Immunofluorescent analysis of HEK293 cells transfected with mCherry-HA, construct, in red, and stained with rabbit pAb to mCherry, RPCA-mCherry, dilution 1:1,000, in green. The blue is Hoechst staining of nuclear DNA. RPCA-mCherry antibody reveals mCherry protein expressed only in transfected cells which appear golden in color. Untransfected cells do not react with the antibody, as a result only their nuclei are visible.

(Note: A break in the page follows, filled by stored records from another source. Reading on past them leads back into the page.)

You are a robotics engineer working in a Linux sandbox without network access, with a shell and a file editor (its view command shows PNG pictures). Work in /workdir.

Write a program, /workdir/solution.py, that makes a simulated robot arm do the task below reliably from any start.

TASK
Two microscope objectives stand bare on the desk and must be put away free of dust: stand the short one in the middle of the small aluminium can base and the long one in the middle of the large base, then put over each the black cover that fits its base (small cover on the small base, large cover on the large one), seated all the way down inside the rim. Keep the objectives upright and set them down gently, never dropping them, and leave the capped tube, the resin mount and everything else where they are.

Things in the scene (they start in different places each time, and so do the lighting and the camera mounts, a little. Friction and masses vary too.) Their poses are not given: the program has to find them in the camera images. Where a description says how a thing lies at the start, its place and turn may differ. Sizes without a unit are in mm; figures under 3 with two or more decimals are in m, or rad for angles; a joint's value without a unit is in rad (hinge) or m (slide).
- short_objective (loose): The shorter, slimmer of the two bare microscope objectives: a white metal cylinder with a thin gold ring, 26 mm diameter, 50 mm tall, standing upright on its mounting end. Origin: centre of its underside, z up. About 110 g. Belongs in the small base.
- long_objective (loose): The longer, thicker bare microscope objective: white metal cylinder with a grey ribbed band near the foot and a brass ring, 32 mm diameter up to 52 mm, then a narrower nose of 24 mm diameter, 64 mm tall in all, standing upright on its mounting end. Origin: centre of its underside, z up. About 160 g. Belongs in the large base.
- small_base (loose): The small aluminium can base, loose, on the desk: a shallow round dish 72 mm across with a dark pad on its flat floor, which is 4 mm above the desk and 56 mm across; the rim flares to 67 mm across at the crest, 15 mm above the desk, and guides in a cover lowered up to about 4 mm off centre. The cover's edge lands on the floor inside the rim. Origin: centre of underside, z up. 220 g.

Start by drawing the principal axis and the lens at the center. Draw at least two rays from the top of the object: one parallel to the principal axis that refracts through the focal point on the other side, and one passing through the center of the lens that continues in a straight line. The point where these rays converge on the other side of the lens is the image point. Measure the distance from the lens to this point to find the focal length.

Focal lengthof lens formula

This antibody was made against a recombinant construct expressed in and purified from E. coli. The sequence is identical to that found in a series of widely used expression vectors and is identical to Uniprot entry D1MPT3.